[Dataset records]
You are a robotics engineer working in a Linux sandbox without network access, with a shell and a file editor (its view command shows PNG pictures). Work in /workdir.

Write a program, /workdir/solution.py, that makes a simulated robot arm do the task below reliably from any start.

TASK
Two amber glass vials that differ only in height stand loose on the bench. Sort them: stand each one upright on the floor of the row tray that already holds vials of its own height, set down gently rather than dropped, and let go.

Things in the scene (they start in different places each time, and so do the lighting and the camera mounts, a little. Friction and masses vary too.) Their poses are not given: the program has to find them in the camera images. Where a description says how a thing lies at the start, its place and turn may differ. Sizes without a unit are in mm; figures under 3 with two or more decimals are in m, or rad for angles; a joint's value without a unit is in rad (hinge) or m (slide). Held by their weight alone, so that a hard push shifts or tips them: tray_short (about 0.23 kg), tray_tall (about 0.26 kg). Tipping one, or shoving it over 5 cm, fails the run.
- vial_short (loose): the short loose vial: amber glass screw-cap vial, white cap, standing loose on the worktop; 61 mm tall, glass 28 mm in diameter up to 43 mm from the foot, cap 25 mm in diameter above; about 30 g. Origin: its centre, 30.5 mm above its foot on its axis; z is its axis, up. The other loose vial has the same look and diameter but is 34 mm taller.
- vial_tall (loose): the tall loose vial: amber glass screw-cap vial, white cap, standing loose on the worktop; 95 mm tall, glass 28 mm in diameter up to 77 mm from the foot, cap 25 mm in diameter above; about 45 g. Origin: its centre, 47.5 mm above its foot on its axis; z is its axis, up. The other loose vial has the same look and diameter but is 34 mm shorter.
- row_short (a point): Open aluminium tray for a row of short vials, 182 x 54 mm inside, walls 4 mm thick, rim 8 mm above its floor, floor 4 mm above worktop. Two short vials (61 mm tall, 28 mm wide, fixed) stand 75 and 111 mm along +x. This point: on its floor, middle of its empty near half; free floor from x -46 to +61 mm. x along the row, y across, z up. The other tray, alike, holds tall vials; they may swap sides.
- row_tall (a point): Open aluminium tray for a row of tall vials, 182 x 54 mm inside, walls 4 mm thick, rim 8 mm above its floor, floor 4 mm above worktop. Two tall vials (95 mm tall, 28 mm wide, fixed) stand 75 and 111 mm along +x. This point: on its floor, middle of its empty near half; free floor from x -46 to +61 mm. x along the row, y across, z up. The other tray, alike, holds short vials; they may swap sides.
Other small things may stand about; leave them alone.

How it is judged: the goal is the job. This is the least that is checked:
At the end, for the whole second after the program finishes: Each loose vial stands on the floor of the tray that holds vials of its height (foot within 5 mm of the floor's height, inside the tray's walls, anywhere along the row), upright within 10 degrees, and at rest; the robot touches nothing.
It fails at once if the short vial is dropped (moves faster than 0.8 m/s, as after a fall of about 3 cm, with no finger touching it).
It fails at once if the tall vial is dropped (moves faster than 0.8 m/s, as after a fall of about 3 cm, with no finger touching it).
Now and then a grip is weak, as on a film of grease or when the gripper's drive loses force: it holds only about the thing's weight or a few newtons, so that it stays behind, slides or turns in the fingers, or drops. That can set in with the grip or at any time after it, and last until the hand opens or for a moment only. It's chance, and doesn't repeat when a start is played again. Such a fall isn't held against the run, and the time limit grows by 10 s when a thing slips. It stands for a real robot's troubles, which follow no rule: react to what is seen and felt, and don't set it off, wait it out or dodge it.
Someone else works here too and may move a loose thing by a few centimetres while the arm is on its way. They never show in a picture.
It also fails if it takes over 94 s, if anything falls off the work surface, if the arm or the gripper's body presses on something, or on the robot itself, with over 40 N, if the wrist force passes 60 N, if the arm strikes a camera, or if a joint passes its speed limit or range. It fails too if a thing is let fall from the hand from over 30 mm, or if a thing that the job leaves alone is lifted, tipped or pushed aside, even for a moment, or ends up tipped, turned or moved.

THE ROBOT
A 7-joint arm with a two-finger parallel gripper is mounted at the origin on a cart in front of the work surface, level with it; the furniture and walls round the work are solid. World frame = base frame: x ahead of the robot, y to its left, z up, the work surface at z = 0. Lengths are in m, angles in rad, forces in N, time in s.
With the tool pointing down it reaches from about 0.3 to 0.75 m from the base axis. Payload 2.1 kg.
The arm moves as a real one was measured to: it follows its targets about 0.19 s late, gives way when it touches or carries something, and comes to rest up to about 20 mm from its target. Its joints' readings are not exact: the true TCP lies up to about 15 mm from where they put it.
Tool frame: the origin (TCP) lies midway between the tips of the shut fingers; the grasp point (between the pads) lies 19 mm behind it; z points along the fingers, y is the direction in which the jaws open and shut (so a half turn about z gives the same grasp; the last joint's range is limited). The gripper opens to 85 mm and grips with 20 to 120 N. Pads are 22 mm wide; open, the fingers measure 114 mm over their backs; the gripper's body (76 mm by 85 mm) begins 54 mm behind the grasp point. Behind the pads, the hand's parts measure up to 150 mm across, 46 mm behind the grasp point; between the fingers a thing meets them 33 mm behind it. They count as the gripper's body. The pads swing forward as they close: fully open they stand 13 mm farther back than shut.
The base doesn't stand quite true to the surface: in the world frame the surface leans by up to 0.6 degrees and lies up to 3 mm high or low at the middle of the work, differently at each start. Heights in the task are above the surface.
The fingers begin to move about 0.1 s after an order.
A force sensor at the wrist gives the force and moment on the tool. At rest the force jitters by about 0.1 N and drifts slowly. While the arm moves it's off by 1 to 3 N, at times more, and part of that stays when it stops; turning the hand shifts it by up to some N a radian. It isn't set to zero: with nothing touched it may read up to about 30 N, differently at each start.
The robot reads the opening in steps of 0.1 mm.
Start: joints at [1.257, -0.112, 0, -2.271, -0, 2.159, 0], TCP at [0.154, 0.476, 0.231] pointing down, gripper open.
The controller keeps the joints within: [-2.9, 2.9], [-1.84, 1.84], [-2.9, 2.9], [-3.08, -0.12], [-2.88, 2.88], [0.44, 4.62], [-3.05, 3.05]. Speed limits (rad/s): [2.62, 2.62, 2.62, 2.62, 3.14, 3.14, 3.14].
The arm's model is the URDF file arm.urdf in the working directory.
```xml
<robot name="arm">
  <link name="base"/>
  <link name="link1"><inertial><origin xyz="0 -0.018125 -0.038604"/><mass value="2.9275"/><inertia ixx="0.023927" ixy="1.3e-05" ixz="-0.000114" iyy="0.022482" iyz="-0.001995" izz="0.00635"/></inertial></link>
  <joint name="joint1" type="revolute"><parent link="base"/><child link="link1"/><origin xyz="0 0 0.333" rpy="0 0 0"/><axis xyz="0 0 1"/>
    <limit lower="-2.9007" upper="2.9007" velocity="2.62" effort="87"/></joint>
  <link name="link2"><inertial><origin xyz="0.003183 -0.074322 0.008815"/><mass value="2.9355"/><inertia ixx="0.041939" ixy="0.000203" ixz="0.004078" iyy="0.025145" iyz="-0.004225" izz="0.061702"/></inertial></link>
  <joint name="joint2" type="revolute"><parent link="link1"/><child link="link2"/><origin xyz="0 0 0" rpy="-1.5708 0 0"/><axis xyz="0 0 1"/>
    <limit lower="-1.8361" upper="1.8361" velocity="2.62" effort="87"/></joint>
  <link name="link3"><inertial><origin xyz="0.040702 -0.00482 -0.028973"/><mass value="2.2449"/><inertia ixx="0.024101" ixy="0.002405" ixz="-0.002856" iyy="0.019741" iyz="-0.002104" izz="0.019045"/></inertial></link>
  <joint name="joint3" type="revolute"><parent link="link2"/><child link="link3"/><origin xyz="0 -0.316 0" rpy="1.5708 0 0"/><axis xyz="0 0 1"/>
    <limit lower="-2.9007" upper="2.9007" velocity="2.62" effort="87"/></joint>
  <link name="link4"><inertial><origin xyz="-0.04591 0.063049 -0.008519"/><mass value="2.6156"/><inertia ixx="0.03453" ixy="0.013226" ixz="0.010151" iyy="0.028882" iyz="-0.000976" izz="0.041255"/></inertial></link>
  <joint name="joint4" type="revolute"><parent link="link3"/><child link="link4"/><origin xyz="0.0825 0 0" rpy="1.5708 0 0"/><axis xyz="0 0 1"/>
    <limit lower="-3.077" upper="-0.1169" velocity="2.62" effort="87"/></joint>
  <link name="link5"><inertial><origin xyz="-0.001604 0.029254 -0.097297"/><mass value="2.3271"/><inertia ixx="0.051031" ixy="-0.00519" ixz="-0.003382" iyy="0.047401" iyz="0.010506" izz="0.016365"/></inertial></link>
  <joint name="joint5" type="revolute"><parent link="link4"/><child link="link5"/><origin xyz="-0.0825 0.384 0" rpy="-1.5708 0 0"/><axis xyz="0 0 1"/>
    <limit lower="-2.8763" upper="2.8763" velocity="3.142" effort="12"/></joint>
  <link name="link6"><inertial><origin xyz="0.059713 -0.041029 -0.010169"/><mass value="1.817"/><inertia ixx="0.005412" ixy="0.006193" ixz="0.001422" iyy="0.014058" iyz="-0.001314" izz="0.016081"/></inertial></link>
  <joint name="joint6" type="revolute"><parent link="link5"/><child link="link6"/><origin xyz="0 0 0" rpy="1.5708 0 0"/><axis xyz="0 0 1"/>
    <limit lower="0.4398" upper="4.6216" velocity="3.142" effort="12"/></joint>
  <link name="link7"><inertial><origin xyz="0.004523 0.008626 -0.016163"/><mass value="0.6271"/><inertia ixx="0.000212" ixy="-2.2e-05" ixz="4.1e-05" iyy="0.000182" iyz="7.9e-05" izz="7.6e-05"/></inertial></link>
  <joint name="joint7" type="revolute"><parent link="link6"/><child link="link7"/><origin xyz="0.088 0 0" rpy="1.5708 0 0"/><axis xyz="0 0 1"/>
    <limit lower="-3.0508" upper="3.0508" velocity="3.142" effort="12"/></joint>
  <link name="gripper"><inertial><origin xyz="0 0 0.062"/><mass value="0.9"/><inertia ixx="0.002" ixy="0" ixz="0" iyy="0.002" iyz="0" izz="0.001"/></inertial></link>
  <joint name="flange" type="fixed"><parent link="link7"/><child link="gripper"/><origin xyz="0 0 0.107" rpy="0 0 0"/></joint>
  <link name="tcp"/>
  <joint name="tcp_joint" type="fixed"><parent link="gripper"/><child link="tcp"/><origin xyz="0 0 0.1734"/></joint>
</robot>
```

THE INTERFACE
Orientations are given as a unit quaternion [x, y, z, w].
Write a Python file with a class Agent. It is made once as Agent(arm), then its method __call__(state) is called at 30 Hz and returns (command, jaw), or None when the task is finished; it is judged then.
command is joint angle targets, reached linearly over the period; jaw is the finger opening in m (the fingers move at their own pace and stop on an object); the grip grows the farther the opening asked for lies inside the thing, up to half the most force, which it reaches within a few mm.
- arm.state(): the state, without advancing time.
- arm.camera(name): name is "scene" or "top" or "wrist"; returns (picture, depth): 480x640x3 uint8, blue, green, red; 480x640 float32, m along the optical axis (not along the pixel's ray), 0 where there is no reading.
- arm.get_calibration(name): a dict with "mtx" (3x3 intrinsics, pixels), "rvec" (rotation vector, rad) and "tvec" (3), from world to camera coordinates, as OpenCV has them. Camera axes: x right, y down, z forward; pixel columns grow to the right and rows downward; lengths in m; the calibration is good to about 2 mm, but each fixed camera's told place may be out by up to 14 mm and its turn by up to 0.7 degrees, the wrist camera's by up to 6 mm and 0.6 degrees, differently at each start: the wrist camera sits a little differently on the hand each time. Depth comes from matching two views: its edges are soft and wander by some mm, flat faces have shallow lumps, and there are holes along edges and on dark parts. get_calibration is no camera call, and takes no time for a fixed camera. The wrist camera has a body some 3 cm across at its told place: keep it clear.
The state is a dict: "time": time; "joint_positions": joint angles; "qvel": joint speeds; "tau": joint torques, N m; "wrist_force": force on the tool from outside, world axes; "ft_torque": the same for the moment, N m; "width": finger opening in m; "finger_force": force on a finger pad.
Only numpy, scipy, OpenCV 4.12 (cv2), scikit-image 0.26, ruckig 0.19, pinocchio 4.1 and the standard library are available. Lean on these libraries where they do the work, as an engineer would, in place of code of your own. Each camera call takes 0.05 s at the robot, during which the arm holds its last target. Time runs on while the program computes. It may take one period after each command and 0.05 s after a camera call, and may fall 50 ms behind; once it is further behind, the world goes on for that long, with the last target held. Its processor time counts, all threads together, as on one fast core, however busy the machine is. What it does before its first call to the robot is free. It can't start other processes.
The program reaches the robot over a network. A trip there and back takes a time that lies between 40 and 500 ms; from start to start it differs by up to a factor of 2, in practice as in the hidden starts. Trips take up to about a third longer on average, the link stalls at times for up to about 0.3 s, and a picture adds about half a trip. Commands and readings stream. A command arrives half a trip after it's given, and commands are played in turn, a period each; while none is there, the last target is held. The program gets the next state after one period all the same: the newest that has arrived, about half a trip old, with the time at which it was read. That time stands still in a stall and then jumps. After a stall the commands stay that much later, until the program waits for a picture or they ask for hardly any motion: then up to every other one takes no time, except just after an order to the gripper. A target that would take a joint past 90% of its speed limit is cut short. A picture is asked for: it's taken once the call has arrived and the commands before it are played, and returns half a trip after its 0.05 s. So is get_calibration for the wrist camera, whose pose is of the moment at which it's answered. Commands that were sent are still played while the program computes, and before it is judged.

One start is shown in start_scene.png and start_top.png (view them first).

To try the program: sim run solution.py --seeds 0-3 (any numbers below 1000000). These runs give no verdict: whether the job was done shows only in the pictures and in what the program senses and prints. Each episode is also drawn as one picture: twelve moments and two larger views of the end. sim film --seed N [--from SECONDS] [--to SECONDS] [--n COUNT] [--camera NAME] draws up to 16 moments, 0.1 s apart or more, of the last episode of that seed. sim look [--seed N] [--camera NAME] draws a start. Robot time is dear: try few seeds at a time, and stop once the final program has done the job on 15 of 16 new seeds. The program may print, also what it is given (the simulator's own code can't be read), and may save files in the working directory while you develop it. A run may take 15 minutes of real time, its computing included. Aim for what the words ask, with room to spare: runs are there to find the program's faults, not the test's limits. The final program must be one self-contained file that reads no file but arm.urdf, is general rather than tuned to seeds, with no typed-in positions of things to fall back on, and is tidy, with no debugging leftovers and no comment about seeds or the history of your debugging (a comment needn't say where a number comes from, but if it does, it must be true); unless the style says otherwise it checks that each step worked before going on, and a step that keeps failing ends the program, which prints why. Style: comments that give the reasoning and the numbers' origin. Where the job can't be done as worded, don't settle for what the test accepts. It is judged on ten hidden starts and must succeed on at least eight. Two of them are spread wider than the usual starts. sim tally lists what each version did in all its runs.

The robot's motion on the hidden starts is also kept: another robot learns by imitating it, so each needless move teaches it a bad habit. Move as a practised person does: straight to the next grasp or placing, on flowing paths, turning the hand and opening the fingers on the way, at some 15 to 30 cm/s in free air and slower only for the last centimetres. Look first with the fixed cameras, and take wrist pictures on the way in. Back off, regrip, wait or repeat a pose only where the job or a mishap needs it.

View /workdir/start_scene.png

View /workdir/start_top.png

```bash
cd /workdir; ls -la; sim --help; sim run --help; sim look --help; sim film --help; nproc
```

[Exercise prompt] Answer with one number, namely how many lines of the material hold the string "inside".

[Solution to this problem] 4